“Kabataş’taki
30 Saniye’de genç bir kadının başına ne geldiyse, bugün Türkiye’nin başına
gelen de o.”
Her şey netleşiyor; tabi hayatın, okyanus gibi, tüm pislikleri kıyılara yığmak gibi bir özelliği var. Kim insan kim değil, kim takipçi kim değil, kim operasyon çocuğu kim değil, kim kiminle ne tür işbirlikleri içinde; hepimiz er veya geç öğreniyoruz. İtiraf etmeseler de, sözleri, fiilleri ve nihâî amaçları bize olan biteni tek tek ayrıntıları ile anlatıyor; ayrıntılardaki şeytan net bir şekilde poz veriyor.
Star Gazetesi’nin ‘Paralel yapının yüksek yargı üyesi hâkim ve savcılara yönelik talimatlarını içeren ses kaydı ortaya çıktı’ diyerek verdiği haber, istikrar kaygılı hepimize anlamsız gelen, tabi biraz da, verilerden yola çıkarak anlamlandırdığımız ‘gerçeği’ somut bir şekilde ortaya koydu.
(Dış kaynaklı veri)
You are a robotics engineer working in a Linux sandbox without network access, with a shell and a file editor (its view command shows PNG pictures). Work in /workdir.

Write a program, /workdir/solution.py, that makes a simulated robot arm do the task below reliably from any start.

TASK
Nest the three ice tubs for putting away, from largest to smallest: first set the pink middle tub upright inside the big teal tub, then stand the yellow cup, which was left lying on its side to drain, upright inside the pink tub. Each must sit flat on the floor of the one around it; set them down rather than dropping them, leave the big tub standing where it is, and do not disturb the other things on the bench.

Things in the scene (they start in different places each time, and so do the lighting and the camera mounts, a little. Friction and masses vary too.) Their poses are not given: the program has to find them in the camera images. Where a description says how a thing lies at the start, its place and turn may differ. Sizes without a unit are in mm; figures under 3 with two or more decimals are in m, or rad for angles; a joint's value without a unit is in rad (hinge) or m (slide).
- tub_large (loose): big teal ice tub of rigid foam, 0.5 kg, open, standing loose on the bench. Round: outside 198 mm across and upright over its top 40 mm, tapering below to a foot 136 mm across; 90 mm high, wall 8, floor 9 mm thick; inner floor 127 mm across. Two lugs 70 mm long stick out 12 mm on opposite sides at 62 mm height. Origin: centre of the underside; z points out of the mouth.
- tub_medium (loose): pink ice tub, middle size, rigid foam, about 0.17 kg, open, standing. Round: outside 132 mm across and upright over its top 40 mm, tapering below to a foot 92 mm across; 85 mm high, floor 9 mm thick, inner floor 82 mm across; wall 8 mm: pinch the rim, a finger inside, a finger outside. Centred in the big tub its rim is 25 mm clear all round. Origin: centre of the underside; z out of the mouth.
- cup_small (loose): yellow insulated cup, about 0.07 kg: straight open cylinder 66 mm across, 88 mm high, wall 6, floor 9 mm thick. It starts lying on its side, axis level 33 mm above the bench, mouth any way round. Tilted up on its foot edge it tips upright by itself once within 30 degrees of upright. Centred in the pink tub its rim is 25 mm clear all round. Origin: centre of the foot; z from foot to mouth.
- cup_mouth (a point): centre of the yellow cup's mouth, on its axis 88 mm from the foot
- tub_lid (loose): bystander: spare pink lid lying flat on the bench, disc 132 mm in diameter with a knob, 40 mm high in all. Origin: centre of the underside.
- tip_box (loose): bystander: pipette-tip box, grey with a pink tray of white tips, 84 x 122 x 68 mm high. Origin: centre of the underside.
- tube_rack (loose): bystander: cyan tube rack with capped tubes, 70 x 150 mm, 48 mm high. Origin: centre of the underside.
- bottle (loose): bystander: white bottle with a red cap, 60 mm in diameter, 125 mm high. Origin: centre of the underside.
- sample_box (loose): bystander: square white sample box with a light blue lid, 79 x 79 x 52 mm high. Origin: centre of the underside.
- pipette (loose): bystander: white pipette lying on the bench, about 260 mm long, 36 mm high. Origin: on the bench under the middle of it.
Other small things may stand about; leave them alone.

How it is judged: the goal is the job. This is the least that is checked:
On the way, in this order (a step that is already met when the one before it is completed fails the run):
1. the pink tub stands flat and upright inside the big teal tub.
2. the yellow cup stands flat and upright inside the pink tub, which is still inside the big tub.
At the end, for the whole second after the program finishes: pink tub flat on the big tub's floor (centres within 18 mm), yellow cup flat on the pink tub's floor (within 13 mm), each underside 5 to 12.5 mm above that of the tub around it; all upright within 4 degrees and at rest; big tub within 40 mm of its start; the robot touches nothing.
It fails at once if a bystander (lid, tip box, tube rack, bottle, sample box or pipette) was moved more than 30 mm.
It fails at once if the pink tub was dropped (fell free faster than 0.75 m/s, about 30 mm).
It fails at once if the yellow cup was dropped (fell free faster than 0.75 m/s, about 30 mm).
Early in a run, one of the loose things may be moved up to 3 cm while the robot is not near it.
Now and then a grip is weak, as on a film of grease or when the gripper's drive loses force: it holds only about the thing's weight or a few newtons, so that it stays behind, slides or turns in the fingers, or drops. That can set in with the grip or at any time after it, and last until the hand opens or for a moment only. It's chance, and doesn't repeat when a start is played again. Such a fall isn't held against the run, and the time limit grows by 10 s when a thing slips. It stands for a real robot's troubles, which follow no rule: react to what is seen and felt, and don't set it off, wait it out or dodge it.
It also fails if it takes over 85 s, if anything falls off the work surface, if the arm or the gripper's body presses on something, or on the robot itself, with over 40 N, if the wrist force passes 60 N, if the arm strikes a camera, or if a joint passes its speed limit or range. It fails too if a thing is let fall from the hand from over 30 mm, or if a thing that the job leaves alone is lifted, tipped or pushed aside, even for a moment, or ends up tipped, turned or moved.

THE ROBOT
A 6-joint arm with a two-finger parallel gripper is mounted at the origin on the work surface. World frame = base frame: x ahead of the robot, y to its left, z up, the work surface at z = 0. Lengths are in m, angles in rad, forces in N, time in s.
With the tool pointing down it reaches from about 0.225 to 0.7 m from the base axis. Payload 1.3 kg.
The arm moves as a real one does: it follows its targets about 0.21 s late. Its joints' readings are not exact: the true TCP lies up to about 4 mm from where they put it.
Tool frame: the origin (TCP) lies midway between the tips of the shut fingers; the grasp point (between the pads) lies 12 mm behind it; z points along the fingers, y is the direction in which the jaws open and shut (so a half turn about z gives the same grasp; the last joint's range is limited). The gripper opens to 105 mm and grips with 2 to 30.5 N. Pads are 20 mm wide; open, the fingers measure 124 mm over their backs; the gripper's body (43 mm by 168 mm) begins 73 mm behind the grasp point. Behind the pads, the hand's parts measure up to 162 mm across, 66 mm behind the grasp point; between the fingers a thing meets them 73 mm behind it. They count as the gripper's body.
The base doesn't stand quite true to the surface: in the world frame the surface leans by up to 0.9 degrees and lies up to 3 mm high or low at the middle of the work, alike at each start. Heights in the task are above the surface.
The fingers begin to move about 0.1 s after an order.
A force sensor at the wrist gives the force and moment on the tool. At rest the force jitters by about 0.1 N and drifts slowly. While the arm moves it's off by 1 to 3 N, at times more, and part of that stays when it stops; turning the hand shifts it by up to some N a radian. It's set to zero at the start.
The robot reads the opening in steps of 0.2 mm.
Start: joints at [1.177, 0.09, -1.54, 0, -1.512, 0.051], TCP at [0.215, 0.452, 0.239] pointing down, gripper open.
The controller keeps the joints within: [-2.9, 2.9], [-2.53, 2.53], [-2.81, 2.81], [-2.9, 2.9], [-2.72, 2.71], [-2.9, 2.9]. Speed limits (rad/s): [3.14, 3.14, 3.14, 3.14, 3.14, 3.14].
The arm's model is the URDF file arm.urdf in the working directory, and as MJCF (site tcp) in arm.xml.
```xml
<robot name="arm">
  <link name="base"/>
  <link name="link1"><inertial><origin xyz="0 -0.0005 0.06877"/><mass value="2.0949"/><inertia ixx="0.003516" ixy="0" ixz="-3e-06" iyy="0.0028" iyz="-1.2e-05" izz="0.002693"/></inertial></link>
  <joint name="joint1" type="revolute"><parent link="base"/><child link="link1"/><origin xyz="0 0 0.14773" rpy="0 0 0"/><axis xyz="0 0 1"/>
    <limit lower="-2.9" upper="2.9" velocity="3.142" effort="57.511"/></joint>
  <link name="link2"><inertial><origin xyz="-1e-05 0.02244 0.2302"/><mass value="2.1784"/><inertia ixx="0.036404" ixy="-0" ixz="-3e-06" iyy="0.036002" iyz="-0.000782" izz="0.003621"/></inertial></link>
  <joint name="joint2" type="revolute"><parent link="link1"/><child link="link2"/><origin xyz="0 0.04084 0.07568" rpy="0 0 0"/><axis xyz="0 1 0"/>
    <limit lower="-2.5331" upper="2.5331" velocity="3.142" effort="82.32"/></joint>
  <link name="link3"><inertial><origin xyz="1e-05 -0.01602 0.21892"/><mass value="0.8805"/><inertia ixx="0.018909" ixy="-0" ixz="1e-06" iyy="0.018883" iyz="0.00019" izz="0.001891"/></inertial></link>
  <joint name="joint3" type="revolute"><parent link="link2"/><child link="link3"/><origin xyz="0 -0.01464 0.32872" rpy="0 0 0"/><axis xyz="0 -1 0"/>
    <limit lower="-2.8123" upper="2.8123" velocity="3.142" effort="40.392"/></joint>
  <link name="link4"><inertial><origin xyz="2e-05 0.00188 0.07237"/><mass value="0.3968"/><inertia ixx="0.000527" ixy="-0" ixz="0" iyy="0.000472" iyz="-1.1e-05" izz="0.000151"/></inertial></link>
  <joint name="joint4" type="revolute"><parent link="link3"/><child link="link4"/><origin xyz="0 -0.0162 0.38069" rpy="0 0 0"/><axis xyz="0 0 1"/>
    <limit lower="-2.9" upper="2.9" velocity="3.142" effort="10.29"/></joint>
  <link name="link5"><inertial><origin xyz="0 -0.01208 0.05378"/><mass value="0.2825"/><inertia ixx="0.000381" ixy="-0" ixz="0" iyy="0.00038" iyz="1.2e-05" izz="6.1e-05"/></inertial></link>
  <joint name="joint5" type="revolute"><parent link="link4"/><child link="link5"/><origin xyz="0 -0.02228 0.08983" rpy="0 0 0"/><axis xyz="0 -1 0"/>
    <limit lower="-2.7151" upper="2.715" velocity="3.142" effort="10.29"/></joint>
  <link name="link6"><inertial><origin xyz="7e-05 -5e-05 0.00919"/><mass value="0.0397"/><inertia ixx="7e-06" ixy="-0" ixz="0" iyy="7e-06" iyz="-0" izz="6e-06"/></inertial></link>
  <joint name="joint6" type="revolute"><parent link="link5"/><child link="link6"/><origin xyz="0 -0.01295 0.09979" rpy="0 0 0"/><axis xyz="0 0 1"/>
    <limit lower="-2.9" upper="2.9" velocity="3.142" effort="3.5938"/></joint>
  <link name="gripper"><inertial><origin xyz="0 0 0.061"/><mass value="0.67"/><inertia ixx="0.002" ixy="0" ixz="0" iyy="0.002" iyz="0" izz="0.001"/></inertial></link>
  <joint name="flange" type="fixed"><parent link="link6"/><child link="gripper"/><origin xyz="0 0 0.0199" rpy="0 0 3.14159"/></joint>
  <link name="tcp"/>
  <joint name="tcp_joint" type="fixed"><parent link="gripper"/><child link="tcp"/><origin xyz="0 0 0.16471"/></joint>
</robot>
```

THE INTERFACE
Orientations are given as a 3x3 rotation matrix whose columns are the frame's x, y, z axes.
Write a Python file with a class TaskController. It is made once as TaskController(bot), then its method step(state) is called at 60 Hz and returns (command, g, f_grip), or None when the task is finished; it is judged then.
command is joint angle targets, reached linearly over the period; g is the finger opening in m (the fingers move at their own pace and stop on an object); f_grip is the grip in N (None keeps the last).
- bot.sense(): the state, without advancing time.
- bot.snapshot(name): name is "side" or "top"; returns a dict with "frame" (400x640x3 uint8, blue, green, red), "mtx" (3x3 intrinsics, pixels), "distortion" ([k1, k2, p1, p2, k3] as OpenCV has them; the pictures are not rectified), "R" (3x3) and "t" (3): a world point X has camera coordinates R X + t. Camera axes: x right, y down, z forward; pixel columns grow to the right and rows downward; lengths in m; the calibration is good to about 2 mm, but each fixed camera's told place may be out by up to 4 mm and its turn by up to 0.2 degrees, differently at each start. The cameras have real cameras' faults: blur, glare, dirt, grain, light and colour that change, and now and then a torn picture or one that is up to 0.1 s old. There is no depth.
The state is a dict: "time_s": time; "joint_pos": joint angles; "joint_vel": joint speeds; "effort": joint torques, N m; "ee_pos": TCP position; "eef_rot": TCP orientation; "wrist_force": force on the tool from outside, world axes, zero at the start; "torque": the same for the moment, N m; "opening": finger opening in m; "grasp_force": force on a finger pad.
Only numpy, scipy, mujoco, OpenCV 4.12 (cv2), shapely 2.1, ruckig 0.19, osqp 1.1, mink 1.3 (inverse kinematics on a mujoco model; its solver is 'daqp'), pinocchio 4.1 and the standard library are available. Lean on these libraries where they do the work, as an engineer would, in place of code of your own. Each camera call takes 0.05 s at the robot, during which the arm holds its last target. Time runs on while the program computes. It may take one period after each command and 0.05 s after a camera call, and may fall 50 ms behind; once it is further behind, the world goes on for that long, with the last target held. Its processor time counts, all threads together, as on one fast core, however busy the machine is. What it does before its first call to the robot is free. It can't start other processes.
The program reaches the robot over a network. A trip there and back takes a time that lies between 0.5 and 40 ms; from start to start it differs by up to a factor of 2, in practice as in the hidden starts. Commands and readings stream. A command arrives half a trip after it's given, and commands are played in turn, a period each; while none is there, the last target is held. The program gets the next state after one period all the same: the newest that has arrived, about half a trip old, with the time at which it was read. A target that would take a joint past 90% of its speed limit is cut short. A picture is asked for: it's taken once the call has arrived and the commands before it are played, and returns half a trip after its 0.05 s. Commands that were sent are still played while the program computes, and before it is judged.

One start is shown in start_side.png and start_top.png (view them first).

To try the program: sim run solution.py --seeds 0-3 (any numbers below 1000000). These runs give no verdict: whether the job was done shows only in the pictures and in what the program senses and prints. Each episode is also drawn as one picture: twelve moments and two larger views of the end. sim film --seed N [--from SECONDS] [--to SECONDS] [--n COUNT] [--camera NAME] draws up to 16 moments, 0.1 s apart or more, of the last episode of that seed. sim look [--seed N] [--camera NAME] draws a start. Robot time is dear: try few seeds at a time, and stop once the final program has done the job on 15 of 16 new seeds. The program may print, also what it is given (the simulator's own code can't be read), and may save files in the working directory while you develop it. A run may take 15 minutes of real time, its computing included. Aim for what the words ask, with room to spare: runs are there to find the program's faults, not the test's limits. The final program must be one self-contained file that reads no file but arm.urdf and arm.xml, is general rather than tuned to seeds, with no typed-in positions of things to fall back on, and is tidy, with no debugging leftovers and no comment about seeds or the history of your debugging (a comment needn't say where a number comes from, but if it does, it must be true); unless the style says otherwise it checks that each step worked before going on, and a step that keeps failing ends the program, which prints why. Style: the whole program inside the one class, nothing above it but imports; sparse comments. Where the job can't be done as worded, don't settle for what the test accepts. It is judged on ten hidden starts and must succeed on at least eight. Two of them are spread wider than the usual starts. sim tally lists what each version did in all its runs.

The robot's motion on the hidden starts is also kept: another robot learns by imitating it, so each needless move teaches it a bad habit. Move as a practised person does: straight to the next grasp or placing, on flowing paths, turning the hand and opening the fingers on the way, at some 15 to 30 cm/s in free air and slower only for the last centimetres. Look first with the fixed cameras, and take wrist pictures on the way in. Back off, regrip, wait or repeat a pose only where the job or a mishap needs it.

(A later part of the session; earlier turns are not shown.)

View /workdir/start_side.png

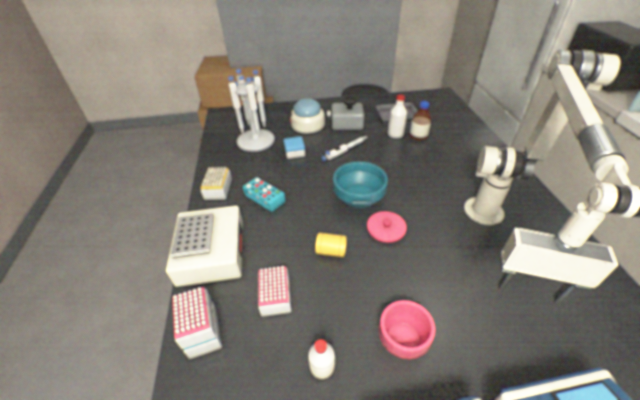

19 maddenin sıralandığı kayıtta “Hizmetin bekaası için Türkiye’nin feda edilebileceği”, “Takiyye, inkar ile her yolun kullanılabileceği”, “insanların zaaflarıyla tehdit edileceği”, “Seçimlerde yüzde 65 ile bile gelseler dosyalarla götürüleceği’ gibi ‘anlamlı’ uçların yanı sıra, Başbakan Erdoğan’dan ‘Uzun’ diye söz edilen kayıtta muhteşem bir özet var: “MOSSAD, CIA ve diğerleri Uzun’u götürmek istiyor”
Uzlaşma,
barış vesaire derdinde olanlara da Gülen’in engerekli mektubuna benzer
içeriklerle cevap veriliyor:
“Ok yaydan çıktı bir kere. Bu safhadan sonra geri
dönüş ‘yok olmamız’ anlamına gelir. Onun için tüm imkânlar kullanılarak taarruz
tek yoldur. Önümüze kim çıkarsa ezip geçeceğiz. Seçimlerde yüzde 65 ile bile
gelseler, dosyalarla götürmek zorundayız. 44 yılda ördüğümüz hırkayı ‘buyurun
siz giyin’ diyecek değiliz.”
Zaman
gazetesi genel yayın yönetmeni Ekrem Dumanlı’nın Başbakan’ı tehdit eden
yazılarından, GYV’nin Genel Başkanı Mustafa Yeşil’in darbe muhtıralarından daha
pervasız olan açıklamaları ve sayısız Zaman ve Bugün gazetesi manşetinden, haberinden,
köşe yazısından, STV, Samanyoluhaber, BugünTV, KanalTürkTV yayın ve programlarından
yola çıkarak Ulusalcılara, Ergenekonculara, CHP’lilere, Destici yönetimindeki
BBP’ye, MHP’ye, TürkSolu’na kadar aklımıza gelen ne varsa hepsi ayın ondördünde
çekilen gece fotoğrafı kadar net bir şekilde karşımıza çıktı:
“Komünist, Faşist,
Alevi ve CHP’li fark etmez herkesle ittifak edin!”
Peki, ne
için? ‘Hayrı kesir için şerri galil irtikap edilir’ (Büyük bir fayda için küçük
kötülük yapılabilir)” İçin. O ne demek? “150 devlet içinde hizmet hareketimiz
ve müesseselerimiz var… Bu hizmetin bekaası için gerekirse Türkiye feda edilir.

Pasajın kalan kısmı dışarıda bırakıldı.